Of Little Help: Some Big-Name Vendors Come Up Short On Support
Two truths about the VARBusiness Annual Report Card (ARC): One, even the best vendors can always do a little better in the eyes of solution providers when it comes to providing presales, postsales and technical support. Two, solution providers say a lot of companies don't have the slightest clue about how to provide truly beneficial marketing support.
The 2006 ARC study shows that while solution providers will routinely reward vendors with scores in the 80s for things like Product Innovation, Loyalty and Partnership, the best Support scores top out in the 70s. On the entire list this year, only Intel's technical support scored in the 80s (84 points out of a possible 100, to be precise).
One inherent advantage that companies such as Cisco Systems have over others is an end-to-end product portfolio that lends itself to better support systems.
"Some vendors only have some of the products you work with, and you have to talk to different vendors for other products, so that can make getting support more complicated," says Louis Kek, CIO at Cellnet, an Atlanta-based solution provider.
Even so, there are plenty of vendors with end-to-end offerings that aren't providing as much support as they could--at least as far as solution providers are concerned.
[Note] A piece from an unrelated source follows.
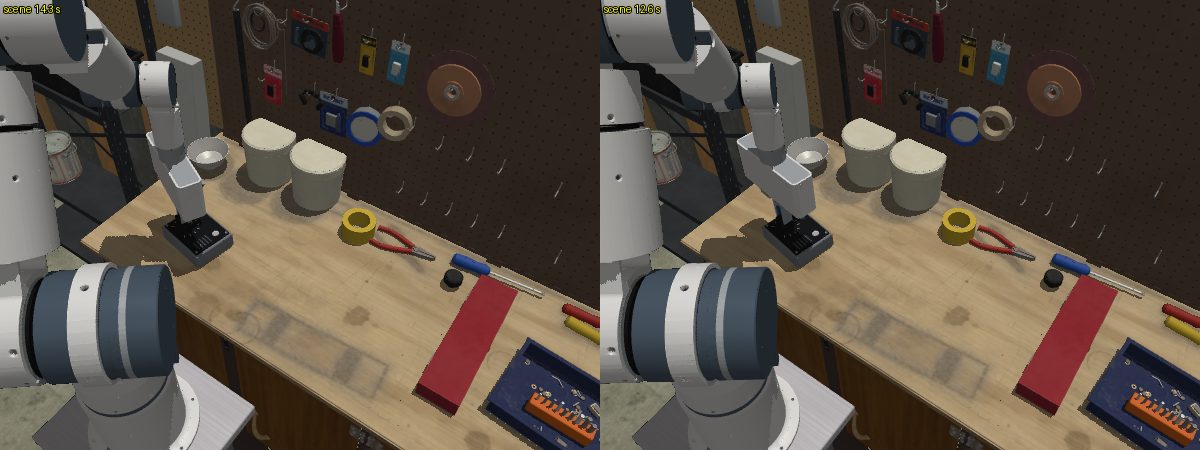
Among the companies that took it on the chin for their lack of Support were Check Point Software Technologies (55 points in Security Software), Symantec (60 points in both Security Software and Storage Management Software, and 61 in Security Appliances), CA (58 points in Security Software and 63 points in Storage Management Software), Oracle (53 in Data & Information Management Software, and 57 in both Business Software and Infrastructure & Integration Software), Sun Microsystems (53 in Network Storage), Sony (55 in Display Technologies), 3Com (55 in Business-Class Wireless LANs), Business Objects (52 in Business Software) and Hyperion (50 in Business Software).
Marketing support is the category in which solution providers clearly want more help. Vendors announce new channel-focused marketing initiatives all the time, but it's obvious that their execution is off--even the best marketing-support scores were underwhelming. Among the poorest marketers were Hyperion (45 points in Business Software), Sun (44 in Network Storage and 47 in Entry-Level Servers), 3Com (44 in VoIP/Voice Communications and 49 in Data Networking) and Juniper (49 in Data Networking). Many other vendors scored in the low 50s for marketing support, indicating that this is an industrywide problem.
Part of that may reflect the tension between vendors and solution providers. While the former say VARs should be doing more of their own lead generation, solution providers believe vendors should be giving them better selling tools. The answer probably lies somewhere in the middle, but in an IT industry obsessed with hype and self-promotion, it's shocking that so few companies really understand how to effectively execute channel-oriented marketing--at least to the satisfaction of their partners.